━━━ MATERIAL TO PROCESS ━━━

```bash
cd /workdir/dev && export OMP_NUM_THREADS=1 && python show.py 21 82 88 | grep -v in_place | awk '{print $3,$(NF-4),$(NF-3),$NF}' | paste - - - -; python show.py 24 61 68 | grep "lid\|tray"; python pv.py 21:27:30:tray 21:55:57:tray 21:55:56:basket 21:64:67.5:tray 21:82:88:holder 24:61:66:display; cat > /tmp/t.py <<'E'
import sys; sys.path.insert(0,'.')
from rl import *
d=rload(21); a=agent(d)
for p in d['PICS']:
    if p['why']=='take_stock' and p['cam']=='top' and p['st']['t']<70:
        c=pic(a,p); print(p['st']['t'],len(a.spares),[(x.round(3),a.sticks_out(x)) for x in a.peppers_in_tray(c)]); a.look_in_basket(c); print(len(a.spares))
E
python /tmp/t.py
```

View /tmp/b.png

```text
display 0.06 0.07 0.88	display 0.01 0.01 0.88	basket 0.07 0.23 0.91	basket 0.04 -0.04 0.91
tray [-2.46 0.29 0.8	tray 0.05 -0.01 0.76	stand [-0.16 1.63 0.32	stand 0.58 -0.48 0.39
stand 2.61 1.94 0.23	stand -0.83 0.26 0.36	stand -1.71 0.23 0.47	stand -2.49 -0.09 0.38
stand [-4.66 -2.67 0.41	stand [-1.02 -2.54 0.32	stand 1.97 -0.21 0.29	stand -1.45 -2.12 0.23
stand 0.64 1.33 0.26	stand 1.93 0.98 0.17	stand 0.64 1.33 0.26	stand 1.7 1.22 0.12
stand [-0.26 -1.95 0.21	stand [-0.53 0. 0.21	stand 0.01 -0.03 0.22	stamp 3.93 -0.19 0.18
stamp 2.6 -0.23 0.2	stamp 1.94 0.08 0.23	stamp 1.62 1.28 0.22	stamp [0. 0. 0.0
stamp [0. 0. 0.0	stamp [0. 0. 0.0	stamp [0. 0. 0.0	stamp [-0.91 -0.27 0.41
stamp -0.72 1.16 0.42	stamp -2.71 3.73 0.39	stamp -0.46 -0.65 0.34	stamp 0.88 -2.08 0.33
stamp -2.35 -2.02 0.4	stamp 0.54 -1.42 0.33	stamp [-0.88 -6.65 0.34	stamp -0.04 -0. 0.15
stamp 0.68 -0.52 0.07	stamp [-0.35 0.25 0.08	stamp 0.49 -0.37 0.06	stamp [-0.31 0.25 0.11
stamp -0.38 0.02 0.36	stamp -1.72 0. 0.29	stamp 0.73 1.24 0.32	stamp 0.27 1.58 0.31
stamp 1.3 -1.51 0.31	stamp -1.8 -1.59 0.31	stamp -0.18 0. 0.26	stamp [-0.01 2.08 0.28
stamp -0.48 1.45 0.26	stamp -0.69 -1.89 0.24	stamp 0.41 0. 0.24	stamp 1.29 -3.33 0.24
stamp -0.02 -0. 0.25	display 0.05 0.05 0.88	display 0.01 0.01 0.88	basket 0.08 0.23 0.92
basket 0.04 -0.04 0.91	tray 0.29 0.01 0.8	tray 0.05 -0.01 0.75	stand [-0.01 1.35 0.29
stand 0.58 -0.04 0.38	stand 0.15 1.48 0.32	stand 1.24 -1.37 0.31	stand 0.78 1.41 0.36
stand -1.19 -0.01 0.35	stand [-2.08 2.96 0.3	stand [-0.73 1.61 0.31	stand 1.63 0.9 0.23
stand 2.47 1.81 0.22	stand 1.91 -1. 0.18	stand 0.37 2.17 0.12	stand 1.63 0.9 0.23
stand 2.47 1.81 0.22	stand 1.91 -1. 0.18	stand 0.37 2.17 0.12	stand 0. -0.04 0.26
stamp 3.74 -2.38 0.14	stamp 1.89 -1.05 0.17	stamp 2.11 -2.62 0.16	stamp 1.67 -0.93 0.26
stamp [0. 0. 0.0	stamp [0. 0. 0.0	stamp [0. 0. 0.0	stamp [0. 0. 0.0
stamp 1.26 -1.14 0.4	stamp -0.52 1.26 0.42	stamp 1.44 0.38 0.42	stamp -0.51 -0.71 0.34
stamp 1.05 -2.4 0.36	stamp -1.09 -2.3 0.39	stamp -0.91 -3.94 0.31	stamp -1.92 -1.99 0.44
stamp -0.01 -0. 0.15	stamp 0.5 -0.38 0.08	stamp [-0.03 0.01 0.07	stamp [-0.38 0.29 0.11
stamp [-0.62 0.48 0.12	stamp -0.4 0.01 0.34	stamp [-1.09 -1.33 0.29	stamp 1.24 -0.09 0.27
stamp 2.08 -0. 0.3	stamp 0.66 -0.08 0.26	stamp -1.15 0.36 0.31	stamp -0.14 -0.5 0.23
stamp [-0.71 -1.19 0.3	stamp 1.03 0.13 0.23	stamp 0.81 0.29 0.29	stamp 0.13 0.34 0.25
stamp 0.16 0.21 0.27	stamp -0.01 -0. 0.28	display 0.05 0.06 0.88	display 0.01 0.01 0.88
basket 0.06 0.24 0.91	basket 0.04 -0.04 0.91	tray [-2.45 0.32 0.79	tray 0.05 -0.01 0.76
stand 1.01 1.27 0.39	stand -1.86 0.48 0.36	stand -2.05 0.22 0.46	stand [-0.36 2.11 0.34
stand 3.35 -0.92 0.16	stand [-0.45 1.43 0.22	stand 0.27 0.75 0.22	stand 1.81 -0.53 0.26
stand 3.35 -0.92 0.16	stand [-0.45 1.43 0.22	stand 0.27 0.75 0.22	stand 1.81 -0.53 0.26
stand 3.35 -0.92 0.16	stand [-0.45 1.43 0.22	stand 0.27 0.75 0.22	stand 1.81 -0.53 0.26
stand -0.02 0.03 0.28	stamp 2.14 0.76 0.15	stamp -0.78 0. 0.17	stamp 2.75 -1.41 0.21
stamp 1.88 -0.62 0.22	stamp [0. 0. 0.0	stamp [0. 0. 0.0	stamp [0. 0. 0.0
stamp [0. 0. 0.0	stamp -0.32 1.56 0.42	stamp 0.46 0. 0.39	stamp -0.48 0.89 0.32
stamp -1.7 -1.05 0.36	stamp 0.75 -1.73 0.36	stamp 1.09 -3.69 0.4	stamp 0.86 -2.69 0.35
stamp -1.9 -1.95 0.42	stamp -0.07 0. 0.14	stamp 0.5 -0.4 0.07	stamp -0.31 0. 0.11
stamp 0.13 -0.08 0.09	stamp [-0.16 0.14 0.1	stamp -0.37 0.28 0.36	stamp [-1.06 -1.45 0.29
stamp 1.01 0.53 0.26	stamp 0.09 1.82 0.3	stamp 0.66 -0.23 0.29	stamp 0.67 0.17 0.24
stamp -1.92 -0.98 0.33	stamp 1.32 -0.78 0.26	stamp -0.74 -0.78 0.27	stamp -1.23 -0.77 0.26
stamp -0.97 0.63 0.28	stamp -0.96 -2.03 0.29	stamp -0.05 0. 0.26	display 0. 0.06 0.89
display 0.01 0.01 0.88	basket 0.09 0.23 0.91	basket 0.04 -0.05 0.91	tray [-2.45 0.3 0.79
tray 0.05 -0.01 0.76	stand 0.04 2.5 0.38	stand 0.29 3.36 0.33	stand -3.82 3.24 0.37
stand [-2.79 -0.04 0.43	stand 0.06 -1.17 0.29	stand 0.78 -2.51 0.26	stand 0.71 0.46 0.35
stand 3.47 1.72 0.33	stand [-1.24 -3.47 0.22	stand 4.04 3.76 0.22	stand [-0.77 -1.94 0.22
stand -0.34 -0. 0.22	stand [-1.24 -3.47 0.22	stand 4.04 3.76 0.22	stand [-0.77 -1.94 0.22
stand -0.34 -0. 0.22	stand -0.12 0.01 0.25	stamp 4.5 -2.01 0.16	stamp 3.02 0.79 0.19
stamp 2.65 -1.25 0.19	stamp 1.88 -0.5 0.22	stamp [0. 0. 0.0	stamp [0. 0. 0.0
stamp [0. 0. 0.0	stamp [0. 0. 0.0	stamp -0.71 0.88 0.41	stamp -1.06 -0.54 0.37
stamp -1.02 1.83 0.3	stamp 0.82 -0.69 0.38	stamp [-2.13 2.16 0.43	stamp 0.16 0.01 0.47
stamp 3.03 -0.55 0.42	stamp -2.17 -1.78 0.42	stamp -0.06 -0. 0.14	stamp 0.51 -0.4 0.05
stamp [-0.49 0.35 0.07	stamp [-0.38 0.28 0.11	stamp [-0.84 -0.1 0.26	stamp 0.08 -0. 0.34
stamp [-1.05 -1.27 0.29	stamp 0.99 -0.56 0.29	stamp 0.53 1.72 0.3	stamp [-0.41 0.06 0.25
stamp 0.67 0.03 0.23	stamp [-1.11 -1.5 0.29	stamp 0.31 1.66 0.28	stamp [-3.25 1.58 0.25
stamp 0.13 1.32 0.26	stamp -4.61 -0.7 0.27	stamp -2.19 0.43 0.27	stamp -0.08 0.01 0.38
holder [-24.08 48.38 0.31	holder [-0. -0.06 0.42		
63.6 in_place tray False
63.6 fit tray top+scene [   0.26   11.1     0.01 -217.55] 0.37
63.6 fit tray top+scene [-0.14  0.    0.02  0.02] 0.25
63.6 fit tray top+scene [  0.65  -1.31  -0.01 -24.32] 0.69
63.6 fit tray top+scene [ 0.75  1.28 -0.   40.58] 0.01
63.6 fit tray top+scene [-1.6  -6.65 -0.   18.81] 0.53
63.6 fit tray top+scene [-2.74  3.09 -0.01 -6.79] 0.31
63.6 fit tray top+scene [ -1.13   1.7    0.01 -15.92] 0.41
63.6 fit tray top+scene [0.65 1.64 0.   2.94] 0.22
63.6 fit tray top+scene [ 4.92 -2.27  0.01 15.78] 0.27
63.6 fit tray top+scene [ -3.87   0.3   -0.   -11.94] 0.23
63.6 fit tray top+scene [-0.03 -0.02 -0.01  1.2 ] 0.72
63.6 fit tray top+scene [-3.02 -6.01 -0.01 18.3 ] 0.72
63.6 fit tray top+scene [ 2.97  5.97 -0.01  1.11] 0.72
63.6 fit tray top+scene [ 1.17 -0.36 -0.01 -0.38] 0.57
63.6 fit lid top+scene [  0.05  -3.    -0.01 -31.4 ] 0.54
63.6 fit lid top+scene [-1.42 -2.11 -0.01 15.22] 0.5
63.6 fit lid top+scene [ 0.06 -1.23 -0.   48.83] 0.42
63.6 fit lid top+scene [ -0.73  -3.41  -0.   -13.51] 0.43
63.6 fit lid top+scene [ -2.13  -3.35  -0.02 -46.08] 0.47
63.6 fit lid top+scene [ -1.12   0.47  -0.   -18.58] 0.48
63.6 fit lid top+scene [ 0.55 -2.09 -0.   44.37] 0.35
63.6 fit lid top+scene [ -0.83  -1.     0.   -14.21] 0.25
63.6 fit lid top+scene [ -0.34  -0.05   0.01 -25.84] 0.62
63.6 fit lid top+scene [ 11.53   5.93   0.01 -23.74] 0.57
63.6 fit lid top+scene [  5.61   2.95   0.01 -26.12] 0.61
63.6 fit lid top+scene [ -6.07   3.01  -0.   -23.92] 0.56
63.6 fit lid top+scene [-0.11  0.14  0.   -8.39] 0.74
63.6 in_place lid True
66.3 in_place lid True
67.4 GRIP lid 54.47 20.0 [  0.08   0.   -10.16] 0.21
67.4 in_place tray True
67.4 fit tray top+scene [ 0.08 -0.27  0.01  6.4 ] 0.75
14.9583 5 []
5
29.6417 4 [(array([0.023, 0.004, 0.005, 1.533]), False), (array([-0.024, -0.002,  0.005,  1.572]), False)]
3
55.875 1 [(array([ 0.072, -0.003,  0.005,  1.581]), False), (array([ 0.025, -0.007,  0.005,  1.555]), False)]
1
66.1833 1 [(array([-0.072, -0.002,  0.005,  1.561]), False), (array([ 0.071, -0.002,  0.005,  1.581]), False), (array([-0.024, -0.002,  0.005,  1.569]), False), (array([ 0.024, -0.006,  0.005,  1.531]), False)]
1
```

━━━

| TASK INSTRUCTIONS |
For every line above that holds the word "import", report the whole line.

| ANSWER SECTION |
import sys; sys.path.insert(0,'.')
from rl import *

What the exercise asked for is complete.